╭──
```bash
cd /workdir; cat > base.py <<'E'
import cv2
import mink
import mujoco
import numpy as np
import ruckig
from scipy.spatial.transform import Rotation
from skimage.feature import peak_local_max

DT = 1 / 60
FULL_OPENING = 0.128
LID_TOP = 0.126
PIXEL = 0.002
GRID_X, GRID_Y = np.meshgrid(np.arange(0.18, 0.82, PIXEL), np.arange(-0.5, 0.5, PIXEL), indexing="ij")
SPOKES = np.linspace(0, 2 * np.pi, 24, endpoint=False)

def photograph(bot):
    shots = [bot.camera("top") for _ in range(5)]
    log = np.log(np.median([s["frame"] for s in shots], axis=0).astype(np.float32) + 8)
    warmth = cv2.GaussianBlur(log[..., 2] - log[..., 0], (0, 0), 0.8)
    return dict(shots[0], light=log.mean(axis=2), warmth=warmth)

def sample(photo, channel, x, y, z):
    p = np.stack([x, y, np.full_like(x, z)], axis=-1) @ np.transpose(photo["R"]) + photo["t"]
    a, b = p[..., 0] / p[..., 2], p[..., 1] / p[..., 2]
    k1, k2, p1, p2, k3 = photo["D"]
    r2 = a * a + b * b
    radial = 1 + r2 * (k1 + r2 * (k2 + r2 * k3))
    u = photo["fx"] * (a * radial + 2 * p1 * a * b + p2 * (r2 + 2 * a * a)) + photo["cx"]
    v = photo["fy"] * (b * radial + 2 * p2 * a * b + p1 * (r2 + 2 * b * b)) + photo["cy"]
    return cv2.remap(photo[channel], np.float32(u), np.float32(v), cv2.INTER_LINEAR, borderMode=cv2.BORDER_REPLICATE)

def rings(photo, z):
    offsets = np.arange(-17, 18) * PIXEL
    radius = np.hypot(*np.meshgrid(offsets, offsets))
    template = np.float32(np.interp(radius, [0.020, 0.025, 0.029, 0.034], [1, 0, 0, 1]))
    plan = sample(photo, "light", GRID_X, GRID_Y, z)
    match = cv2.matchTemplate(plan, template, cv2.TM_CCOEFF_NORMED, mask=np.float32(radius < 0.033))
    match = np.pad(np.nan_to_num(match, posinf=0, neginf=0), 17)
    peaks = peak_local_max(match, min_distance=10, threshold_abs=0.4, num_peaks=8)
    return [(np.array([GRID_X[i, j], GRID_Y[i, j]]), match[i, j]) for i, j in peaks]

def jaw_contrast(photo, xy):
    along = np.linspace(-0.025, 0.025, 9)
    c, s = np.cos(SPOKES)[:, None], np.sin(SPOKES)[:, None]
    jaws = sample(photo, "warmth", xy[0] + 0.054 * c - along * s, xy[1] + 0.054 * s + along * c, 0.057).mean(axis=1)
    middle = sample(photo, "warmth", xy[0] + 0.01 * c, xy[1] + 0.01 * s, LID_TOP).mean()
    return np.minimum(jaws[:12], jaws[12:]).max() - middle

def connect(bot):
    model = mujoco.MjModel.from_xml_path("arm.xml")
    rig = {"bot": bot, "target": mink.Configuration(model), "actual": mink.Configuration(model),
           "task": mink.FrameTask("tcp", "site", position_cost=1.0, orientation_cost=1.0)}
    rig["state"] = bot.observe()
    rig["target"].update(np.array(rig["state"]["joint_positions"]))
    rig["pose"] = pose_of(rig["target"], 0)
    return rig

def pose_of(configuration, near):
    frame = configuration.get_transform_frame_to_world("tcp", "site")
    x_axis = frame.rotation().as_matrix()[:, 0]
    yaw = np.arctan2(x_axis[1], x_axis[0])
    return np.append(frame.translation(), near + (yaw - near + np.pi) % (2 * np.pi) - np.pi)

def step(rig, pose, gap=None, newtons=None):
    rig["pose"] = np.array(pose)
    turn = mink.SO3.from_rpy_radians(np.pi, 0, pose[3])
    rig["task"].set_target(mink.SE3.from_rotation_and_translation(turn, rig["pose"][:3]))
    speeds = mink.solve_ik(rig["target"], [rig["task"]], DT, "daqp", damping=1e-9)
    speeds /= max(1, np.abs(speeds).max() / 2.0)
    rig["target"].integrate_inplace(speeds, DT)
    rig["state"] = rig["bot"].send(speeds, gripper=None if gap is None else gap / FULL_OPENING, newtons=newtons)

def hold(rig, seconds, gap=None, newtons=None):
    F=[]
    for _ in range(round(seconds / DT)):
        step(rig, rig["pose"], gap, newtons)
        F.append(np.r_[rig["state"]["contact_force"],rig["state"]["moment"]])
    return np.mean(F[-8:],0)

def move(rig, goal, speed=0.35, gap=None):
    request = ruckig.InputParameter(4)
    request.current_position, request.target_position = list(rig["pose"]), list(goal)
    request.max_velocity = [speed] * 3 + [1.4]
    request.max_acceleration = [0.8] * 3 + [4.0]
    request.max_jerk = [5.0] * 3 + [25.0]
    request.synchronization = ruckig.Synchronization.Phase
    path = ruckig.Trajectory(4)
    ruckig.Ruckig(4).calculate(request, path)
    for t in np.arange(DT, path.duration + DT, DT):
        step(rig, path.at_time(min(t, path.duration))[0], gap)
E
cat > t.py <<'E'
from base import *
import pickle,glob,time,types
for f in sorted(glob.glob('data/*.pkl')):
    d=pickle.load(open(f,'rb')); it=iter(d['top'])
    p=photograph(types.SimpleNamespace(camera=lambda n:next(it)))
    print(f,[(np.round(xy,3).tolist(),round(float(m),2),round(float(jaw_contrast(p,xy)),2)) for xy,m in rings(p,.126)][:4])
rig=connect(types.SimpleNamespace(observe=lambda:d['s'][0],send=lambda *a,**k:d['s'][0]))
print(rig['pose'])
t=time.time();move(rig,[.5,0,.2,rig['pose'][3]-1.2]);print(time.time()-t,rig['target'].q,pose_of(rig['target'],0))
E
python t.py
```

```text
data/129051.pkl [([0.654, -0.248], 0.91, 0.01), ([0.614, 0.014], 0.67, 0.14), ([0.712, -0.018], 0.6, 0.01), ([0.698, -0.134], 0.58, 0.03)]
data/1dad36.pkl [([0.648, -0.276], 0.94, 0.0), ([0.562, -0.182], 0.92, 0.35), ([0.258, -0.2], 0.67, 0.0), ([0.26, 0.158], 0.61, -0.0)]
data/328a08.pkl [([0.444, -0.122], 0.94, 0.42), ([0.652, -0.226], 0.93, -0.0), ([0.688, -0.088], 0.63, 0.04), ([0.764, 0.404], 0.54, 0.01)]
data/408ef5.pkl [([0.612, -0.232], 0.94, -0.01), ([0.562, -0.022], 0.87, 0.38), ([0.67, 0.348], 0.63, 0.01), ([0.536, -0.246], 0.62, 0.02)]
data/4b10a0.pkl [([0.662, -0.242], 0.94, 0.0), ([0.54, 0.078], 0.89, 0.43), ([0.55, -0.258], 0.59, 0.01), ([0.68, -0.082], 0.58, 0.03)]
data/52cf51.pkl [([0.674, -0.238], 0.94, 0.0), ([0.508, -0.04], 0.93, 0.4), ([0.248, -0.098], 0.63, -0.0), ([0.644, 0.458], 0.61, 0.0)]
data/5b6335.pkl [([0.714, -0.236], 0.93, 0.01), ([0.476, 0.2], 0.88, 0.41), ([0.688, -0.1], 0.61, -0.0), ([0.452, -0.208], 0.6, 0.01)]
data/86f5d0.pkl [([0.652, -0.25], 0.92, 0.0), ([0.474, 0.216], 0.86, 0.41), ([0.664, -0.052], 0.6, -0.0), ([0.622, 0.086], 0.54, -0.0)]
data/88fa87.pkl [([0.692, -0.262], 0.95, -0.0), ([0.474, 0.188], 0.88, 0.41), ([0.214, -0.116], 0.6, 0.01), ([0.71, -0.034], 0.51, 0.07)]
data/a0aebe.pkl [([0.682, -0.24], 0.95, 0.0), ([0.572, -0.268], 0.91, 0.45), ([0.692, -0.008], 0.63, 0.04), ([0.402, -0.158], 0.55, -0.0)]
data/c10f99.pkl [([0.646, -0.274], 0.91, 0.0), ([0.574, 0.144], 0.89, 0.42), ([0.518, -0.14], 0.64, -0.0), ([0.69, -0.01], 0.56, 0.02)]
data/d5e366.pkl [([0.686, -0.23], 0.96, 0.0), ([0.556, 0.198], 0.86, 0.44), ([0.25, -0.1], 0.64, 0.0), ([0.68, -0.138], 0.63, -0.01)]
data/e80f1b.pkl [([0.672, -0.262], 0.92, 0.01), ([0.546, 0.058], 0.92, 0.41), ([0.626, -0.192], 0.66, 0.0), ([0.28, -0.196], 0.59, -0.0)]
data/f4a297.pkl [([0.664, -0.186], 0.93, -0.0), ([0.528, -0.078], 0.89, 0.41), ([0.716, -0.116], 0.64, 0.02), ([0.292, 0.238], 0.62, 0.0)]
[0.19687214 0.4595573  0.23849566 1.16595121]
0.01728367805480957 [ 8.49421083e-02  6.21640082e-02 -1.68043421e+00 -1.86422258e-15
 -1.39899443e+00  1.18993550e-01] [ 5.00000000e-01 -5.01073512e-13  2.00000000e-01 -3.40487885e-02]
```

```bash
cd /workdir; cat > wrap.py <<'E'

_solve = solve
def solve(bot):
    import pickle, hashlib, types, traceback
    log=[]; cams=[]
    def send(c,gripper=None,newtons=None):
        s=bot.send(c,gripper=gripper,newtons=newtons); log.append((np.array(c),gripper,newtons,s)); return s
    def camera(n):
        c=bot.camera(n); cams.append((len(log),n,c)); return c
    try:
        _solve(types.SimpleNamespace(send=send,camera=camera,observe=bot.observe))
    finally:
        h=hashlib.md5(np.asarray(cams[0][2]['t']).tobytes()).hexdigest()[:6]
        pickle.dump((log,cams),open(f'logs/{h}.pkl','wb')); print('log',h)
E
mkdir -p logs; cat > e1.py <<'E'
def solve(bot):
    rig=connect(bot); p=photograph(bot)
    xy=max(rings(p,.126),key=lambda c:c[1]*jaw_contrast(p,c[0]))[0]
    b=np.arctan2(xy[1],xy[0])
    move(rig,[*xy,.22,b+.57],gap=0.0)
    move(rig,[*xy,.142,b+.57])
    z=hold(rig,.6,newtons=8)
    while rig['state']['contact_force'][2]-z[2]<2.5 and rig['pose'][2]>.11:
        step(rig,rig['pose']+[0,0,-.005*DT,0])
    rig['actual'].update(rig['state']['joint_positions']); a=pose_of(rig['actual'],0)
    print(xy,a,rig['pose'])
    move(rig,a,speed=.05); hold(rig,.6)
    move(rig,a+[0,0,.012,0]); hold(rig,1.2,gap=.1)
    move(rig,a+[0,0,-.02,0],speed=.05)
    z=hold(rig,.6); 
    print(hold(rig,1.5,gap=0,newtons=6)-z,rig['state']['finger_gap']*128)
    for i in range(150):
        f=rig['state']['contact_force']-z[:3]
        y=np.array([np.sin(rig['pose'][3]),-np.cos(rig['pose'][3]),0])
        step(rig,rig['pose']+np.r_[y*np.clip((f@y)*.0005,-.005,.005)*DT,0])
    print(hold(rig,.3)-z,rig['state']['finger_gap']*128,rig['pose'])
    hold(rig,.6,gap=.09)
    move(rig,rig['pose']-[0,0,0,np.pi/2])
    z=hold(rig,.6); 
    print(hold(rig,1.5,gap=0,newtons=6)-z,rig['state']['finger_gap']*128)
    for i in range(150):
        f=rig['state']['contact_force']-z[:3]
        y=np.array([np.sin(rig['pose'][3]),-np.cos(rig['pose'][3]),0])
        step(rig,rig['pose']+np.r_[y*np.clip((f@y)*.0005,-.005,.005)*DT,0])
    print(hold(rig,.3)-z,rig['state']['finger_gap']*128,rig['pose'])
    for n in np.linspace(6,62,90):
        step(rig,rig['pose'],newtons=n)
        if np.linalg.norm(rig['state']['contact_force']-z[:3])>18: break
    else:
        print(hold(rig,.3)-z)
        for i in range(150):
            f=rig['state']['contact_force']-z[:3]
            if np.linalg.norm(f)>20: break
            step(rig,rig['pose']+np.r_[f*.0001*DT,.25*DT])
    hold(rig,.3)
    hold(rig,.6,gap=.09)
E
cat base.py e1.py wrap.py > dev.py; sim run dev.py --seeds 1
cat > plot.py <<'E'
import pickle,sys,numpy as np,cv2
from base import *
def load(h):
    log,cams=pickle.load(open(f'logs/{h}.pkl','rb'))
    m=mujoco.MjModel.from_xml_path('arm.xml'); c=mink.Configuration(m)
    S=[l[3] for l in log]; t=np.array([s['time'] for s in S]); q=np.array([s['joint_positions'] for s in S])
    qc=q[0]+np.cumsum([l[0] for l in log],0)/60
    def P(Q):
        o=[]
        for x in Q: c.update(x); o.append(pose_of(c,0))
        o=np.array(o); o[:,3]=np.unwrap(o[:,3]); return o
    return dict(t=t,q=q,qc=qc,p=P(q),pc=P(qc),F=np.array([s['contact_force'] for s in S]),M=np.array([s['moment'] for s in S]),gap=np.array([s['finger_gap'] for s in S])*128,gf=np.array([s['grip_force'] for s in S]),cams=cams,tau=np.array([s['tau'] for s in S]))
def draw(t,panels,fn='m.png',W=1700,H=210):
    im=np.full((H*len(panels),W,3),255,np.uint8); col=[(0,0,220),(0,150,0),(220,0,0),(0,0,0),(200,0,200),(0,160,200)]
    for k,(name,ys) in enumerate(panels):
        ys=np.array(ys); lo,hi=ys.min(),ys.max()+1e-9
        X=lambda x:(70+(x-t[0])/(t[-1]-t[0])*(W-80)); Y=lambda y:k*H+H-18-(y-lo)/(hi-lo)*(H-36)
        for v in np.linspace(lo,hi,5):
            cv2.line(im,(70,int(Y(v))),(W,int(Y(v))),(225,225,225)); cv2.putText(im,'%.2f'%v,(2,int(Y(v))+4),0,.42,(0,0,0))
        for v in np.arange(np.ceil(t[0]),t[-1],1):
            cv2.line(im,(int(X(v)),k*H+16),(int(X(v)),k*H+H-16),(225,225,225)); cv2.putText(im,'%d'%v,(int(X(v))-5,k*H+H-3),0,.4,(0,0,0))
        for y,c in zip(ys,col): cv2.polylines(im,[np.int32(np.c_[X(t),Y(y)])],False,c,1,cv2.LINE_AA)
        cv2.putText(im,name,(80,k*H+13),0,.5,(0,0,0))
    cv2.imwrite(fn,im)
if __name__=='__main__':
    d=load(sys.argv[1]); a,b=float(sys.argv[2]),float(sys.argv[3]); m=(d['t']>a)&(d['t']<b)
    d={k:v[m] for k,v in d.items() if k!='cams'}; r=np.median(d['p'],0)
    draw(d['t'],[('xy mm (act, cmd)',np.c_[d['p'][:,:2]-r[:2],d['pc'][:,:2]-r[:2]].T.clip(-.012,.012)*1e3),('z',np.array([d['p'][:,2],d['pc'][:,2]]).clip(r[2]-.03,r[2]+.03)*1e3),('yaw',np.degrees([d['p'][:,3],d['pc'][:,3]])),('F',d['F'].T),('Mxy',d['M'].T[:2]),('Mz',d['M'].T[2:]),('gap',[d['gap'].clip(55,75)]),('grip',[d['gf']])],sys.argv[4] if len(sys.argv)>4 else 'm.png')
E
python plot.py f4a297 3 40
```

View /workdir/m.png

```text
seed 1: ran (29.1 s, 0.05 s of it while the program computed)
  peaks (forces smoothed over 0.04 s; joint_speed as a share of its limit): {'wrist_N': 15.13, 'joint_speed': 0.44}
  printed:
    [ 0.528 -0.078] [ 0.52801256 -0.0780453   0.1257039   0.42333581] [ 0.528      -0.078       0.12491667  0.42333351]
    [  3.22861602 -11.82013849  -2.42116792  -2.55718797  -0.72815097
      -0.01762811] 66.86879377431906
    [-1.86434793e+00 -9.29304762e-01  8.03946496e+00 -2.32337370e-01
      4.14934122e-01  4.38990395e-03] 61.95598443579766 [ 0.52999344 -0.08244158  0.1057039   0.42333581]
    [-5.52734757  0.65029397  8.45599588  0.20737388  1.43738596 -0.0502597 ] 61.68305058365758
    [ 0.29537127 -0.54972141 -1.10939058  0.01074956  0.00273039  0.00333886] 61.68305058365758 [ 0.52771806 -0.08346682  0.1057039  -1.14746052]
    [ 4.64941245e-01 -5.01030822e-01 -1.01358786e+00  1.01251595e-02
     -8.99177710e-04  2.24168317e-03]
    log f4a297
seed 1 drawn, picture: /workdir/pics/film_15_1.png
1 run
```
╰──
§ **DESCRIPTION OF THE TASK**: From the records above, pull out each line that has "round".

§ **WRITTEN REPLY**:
    for _ in range(round(seconds / DT)):
    print(f,[(np.round(xy,3).tolist(),round(float(m),2),round(float(jaw_contrast(p,xy)),2)) for xy,m in rings(p,.126)][:4])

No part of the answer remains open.